Le lagrein, un cépage rouge et rare du Nord de l’Italie

Lors d’un récent voyage dans le Nord de l’Italie, j’ai eu de nouveau l’occasion de goûter quelques vins d’un de ces cépages que je trouve fort intéressants. Il s’agit du lagrein, un cépage rouge cultivé dans la vallée de l'Adige, dans les provinces italiennes du Trentino (Trentin) et d’Alto Adige (Haut Adige). Comme une autre variété locale, le marzemino, le lagrein descend de la variété teroldego (que l’on trouve aussi dans cette région) et se trouve donc lié, familialement, à la syrah, au pinot noir et au dureza (vieux cépage ardéchois). Il a probablement émergé dans une vallée appelée Lagarina, dans la province de Trentino, et on en trouve mention dès le XVII ème siècle dans les registres du monastère bénédictin de Murin près de Bolzano (la capitale de la province de l’Alto Adige).

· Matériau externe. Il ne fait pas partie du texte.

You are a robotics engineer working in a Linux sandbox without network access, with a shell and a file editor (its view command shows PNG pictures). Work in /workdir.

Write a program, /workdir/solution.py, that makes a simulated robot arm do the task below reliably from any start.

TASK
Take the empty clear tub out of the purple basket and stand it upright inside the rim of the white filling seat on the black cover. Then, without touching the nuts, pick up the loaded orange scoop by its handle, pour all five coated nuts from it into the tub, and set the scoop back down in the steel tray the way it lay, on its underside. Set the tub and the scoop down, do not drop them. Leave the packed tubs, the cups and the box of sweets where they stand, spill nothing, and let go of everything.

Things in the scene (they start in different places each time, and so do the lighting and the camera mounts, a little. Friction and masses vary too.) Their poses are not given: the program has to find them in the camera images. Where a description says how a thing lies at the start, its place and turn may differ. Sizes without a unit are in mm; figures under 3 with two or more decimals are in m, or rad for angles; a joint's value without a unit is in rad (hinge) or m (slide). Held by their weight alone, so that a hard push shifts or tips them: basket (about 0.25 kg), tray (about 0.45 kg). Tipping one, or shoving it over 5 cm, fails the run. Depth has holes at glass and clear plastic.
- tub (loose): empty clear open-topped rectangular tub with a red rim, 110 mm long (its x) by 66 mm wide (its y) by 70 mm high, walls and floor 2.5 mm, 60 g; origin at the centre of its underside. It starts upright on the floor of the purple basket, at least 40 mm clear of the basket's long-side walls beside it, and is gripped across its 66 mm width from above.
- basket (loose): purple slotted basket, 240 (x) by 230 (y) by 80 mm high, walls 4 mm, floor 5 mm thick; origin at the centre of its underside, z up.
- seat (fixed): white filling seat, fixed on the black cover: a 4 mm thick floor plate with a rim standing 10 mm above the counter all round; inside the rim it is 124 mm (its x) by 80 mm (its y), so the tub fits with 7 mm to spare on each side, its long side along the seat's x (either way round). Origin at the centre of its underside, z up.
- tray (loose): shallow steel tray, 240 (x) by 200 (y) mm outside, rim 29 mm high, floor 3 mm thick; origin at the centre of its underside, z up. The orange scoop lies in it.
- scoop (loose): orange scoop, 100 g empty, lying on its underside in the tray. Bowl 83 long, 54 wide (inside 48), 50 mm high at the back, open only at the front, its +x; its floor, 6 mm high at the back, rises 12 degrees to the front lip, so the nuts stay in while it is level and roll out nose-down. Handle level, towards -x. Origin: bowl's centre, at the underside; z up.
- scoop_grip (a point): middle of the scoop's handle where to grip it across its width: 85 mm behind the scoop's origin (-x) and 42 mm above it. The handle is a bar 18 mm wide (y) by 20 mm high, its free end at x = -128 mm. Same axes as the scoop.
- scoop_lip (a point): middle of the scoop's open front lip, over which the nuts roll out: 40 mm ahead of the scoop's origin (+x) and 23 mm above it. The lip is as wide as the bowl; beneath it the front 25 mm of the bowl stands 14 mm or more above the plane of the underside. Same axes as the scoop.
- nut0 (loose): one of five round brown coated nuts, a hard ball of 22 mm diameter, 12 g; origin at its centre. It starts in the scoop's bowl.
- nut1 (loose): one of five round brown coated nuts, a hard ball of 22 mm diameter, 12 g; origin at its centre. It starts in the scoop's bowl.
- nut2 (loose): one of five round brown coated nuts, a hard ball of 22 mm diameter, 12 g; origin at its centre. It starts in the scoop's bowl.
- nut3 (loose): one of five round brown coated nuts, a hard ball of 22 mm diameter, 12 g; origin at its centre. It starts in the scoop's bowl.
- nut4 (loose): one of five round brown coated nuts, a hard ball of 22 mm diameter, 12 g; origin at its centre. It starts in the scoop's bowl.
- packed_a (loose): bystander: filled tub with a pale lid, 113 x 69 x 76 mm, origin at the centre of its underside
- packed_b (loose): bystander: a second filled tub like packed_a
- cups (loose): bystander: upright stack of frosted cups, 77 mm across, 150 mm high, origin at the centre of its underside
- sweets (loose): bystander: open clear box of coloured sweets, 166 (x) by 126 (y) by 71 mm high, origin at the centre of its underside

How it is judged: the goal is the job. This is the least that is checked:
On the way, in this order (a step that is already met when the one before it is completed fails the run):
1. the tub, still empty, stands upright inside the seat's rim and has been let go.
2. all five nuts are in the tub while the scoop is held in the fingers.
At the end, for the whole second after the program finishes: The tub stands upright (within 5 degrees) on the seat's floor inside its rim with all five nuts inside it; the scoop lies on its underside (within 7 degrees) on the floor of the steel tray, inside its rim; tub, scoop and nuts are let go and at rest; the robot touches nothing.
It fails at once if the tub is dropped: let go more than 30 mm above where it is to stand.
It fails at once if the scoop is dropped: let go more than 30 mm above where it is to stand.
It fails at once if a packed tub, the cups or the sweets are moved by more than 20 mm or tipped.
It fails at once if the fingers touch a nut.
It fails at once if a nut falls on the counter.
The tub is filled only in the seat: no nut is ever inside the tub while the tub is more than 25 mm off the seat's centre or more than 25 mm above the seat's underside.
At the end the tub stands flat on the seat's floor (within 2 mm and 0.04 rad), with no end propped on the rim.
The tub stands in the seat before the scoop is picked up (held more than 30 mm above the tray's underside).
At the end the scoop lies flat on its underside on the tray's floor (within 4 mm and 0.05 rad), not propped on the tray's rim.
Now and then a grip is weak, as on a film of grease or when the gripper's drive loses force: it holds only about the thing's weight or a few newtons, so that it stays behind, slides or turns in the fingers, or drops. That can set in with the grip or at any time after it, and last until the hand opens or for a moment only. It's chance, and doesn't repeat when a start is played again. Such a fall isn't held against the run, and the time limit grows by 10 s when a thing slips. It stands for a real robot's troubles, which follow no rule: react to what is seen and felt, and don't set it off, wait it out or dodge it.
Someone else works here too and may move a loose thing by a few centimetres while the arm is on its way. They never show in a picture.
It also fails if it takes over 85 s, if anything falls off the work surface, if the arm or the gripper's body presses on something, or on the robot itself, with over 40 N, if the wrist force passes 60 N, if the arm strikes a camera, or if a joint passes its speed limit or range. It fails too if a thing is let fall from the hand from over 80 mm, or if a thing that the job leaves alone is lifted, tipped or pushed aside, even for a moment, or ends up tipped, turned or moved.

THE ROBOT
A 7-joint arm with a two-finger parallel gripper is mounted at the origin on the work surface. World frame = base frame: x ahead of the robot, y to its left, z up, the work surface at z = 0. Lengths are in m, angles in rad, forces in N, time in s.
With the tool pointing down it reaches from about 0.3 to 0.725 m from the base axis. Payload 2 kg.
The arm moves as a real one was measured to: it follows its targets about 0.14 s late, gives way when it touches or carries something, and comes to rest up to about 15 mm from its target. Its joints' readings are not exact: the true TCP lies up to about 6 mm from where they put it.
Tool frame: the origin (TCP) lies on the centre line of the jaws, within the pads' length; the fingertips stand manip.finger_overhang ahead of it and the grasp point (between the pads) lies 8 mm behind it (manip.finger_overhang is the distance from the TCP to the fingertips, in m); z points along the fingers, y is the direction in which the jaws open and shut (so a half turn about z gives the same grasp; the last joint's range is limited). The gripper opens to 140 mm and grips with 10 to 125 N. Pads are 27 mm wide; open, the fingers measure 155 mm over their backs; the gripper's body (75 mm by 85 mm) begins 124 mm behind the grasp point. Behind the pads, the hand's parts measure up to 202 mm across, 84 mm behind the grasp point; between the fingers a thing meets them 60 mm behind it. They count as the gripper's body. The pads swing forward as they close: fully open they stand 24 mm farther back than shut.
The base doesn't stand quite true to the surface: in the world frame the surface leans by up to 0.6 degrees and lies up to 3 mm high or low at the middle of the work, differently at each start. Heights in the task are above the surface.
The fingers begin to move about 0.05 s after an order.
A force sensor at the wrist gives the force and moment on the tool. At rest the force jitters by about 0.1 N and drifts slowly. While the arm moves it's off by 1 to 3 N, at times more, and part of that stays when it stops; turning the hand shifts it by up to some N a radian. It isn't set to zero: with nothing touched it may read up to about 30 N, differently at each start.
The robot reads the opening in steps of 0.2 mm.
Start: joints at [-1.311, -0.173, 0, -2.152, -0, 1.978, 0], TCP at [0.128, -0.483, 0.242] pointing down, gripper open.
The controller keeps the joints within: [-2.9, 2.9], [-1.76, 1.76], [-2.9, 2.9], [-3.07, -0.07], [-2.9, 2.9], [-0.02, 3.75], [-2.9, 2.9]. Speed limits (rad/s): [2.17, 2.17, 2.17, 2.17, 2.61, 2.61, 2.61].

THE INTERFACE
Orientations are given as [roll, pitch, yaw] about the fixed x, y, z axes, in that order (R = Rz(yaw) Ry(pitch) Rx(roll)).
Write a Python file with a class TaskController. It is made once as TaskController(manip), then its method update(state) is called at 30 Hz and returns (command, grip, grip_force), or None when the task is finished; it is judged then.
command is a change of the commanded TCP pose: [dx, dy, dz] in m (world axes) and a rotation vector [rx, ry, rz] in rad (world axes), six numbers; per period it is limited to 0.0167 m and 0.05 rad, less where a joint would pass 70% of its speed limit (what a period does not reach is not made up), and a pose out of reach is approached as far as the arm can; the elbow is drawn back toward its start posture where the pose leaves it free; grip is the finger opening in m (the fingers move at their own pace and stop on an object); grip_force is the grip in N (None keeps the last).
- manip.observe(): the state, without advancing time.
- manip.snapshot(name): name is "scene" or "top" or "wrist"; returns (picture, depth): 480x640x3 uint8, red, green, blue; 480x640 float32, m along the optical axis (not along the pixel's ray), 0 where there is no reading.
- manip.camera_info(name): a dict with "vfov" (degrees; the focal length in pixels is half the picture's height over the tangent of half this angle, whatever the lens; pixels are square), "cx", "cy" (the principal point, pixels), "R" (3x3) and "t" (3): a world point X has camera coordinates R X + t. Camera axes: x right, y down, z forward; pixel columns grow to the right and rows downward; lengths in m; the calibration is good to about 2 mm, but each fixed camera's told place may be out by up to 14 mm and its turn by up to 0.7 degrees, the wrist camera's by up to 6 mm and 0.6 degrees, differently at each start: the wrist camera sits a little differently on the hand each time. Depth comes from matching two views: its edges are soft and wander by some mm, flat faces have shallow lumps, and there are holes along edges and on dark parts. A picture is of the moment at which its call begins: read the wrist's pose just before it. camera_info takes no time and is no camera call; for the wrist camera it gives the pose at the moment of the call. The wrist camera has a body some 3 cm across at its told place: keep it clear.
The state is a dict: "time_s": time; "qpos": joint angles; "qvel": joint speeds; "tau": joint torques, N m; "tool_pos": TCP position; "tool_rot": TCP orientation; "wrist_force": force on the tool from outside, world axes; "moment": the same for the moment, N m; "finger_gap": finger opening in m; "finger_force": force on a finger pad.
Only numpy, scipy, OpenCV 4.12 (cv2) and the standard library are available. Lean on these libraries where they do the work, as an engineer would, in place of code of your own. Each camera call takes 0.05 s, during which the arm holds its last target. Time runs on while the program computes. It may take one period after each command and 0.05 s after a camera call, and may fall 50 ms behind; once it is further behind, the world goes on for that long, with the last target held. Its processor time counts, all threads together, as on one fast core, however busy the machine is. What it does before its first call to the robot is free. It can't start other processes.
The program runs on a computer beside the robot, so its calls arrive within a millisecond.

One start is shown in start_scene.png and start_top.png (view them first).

Autrefois, le lagrein était surtout utilisé pour produire un vin rosé appelé localement kretzer, consommé localement et surtout en été. Un rouge appelé dunkel était aussi produit, souvent en assemblage avec une autre variété locale, le schiava. Le moins que l’on puisse dire est que ces vins-là n’avaient pas grand intérêt mais, depuis quelques années, de bons producteurs, comme Alois Lageder (basé dans le village de Magrein), se sont penchés sur cette variété et en ont tiré de très bons vins, en mono-cépage ou en assemblage. La recette est bien connue : on fait attention à la matière végétale (clone, porte-greffe), on plante judicieusement et on cultive avec soin en limitant les rendements. Le lagrein donne des vins relativement colorés, possédant pas mal d’acidité et des tannins, disons, bien présents. Bien mené et élevé assez longuement, il est capable de produire un vin bien équilibré que je trouve plein de caractère et assez fin dans un style structuré, légèrement austère mais très digeste. Parfait pour accompagner des plats de gibier, par exemple.

Le lagrein est un cépage encore rare, on en compte autour de 500 hectares en production dans les deux provinces que j’ai mentionnées.  Les californiens et les australiens en plantent un peu, à titre expérimental, car la fraîcheur des vins peut être un atout dans certains assemblages de ces pays. A suivre.